Prosecutors have interrogated more than 600 witnesses, including Rubiks himself, and Aksenoka says she will complete her investigation by early next year. Then, she will take her case against Rubiks to a three-judge panel of the Latvian Supreme Court.

Aksenoka says Rubiks will be accused of personally directing troops of the Soviet military and of OMON, the “Black Berets,” a detachment of Soviet Interior Ministry police who instigated an assault on pro-independence Latvian institutions in January in which four Latvians were killed.

Latvian sources say police found three telephone lines in Rubiks’ office after his arrest: one to the Latvian KGB, another to Soviet Baltic military headquarters and the third to the OMON staff in Riga. Through these contacts, Rubiks is also said to have directed “Black Beret” activities during the three days of the coup, when the unit menaced the Latvian Parliament.

Collaborating with the Soviets bears a special meaning in the Baltics, where the Soviets are considered to have been an occupying army for the 51 years that ended Sept. 6 with Moscow’s recognition of their sovereignty.

Many other former Communists in the Baltics, such as Lithuania’s Algirdas Brazauskas, managed to go into hiding after the coup. Also, their records are more ambiguous than Rubiks’. Brazauskas, for example, split his party off from the main Soviet Communist Party in 1989. Further, unlike Rubiks, many of those being sought by authorities in the two other countries are not Lithuanians or Estonians but ethnic Russians, who formed much of the party apparat.

Advertisement

The sudden metamorphosis of Latvia from a Soviet republic to an independent state poses some unusual questions of jurisdiction in Rubiks’ case.

“I don’t think he was properly arrested,” said his Russian-born wife, Tamara. As a member not only of the Latvian Parliament but also of the Soviet Parliament in Moscow, she said, her husband is protected by legislative immunity from prosecution.

Dimanis, head of the Equal Rights Party, argues that since Latvia still does not have a citizenship law, it cannot contend that Rubiks betrayed a country of which he was a citizen.

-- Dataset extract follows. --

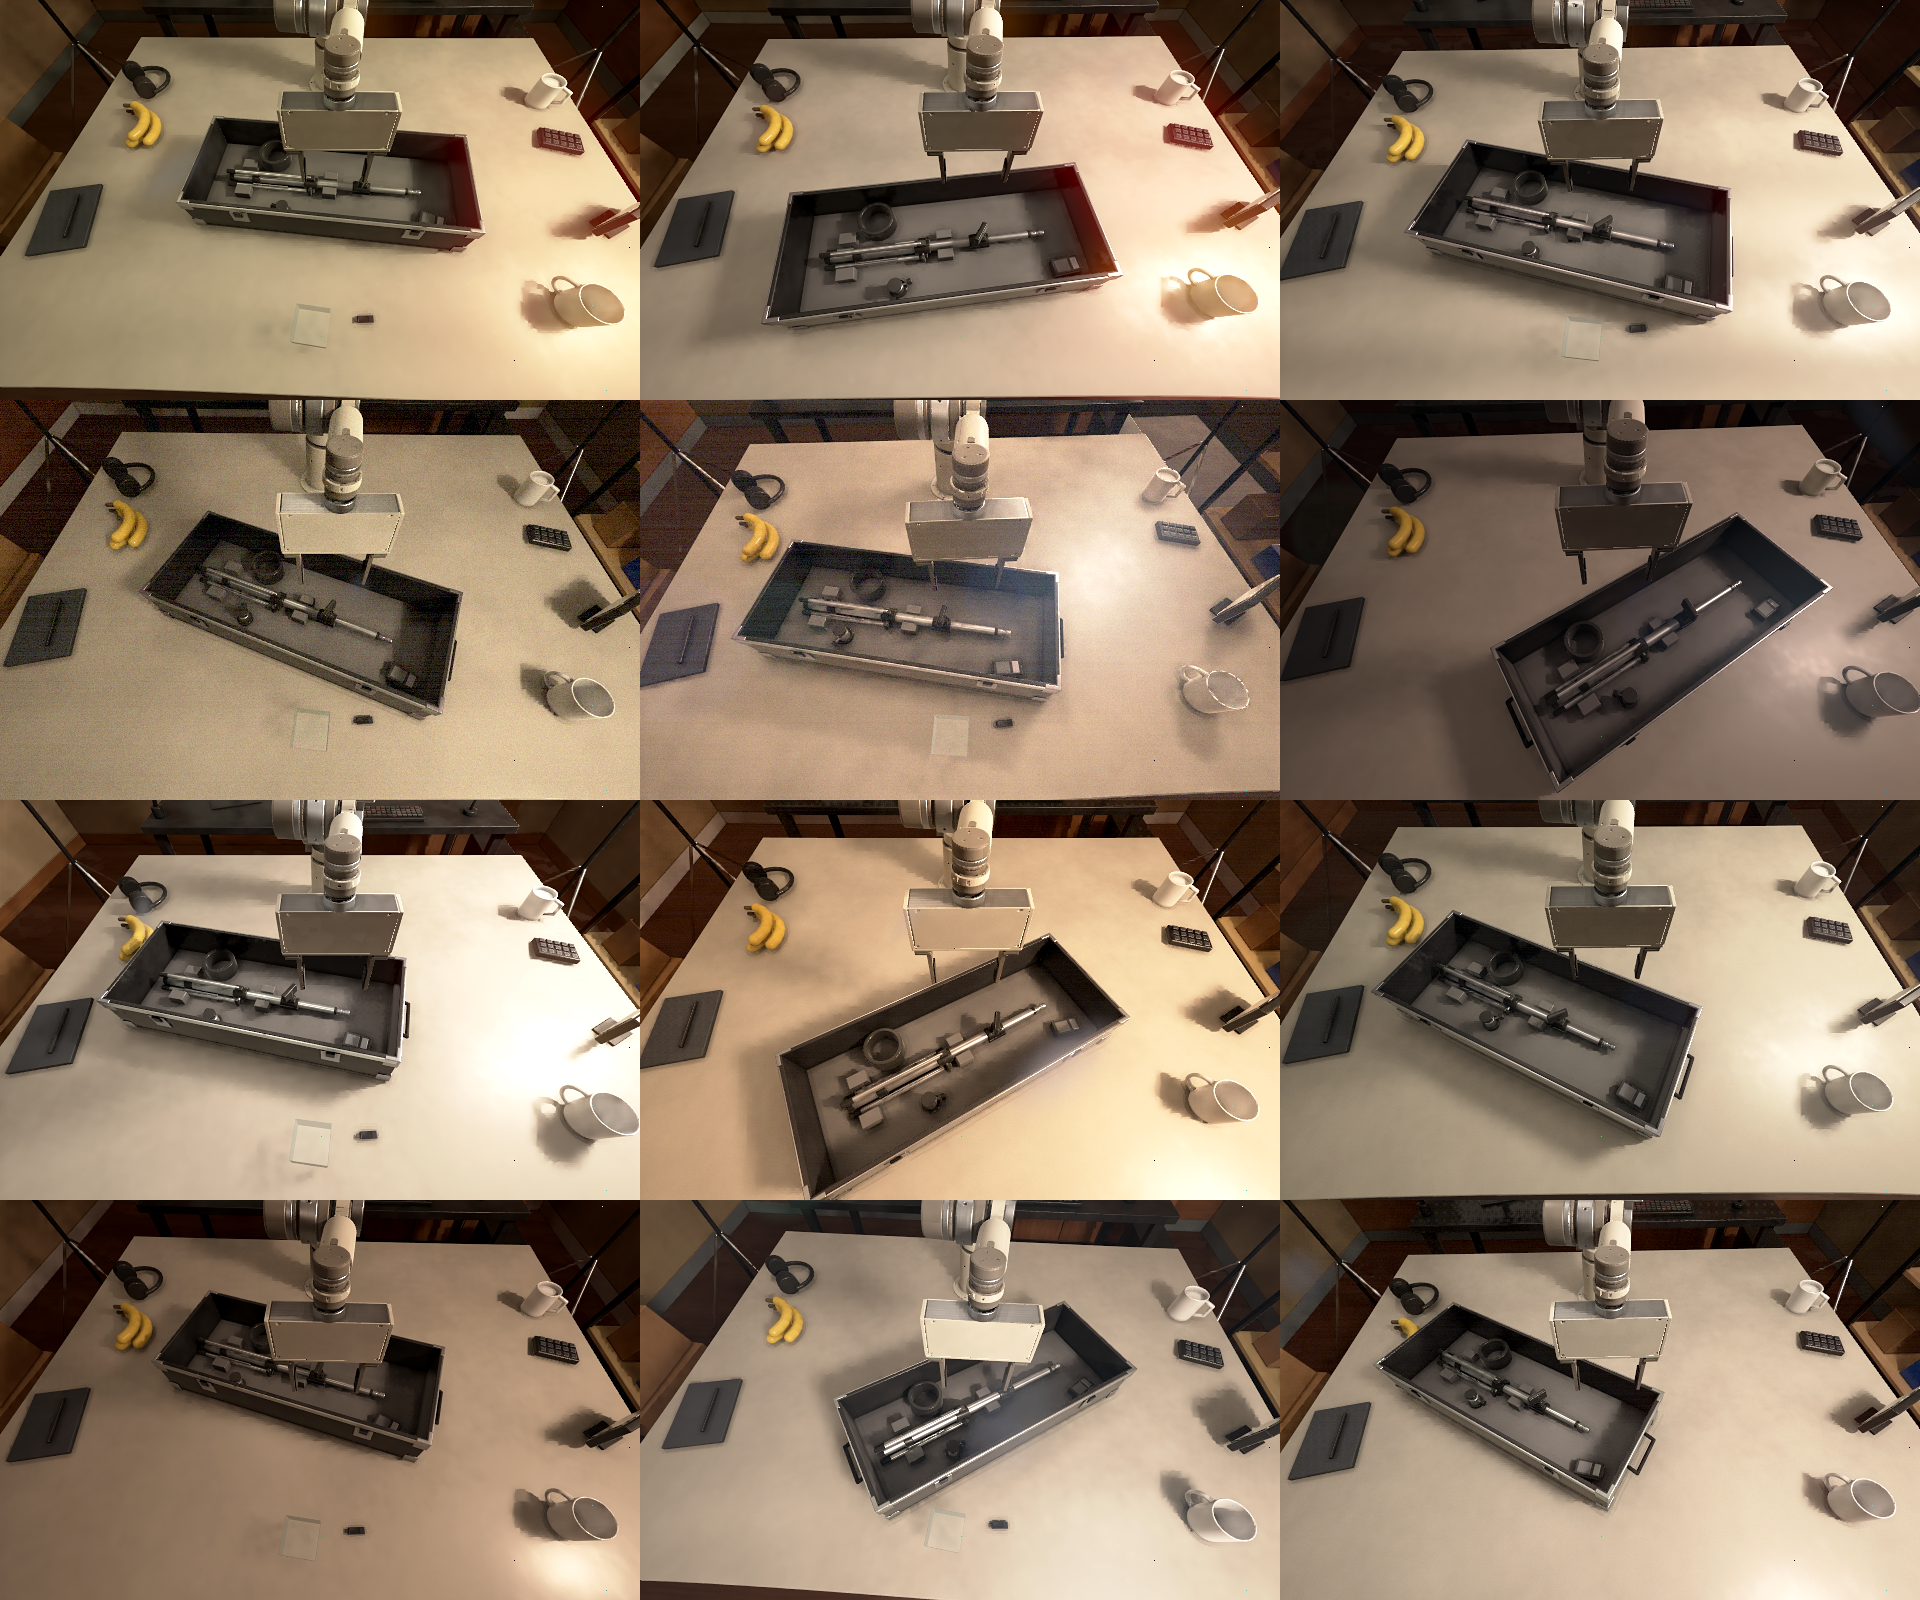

Rubiks’ supporters and family also complain that he has been allowed virtually no outside contact. Since authorities let a Latvian television crew interview him in his cell about two weeks ago to quell speculation that his health was deteriorating, the authorities have not permitted visits by the media.

Tamara Rubiks says she has not seen her husband since the day before the coup; the prosecutor’s office said recently that it would not entertain a request for a family visit for at least two more weeks. Aksenoka indicated that Rubiks would remain in prison at least until his trial begins.

Latvian officials insist that none of their captive’s rights have been violated. He is being interrogated often but will eventually be granted legal counsel, they say. He is being kept away from other prisoners, according to Aksenoka, lest someone try to impose some rough justice.

Advertisement

The man who is now the Baltics’ most famous accused traitor was for many years a popular political figure in Riga. As the capital’s mayor, the short, bullet-headed Rubiks was an activist, pressing for restoration of the medieval Old City and upgrading urban services.

Most people here date the reversal of his popularity to his bull-headed backing in 1987 of a Riga subway; the project raised Latvians’ hackles over its potential for flooding the city with Russian migrant workers.

After the plan’s rejection, Rubiks became more menacing and intransigent in his public speeches. When he was promoted to first secretary of the Latvian Communist Party in 1990, he took to overtly threatening pro-independence activists and capitalists. Until the coup, this stance clearly suited the Soviets well. As the regional military headquarters, Riga was a major brain center for the regime’s control of the Baltics.

But on Aug. 19, Rubiks hitched his wagon to the wrong star. On the morning of the Moscow coup, he was the first regional Communist leader in the Soviet empire to publicly announce support for the hard-line junta.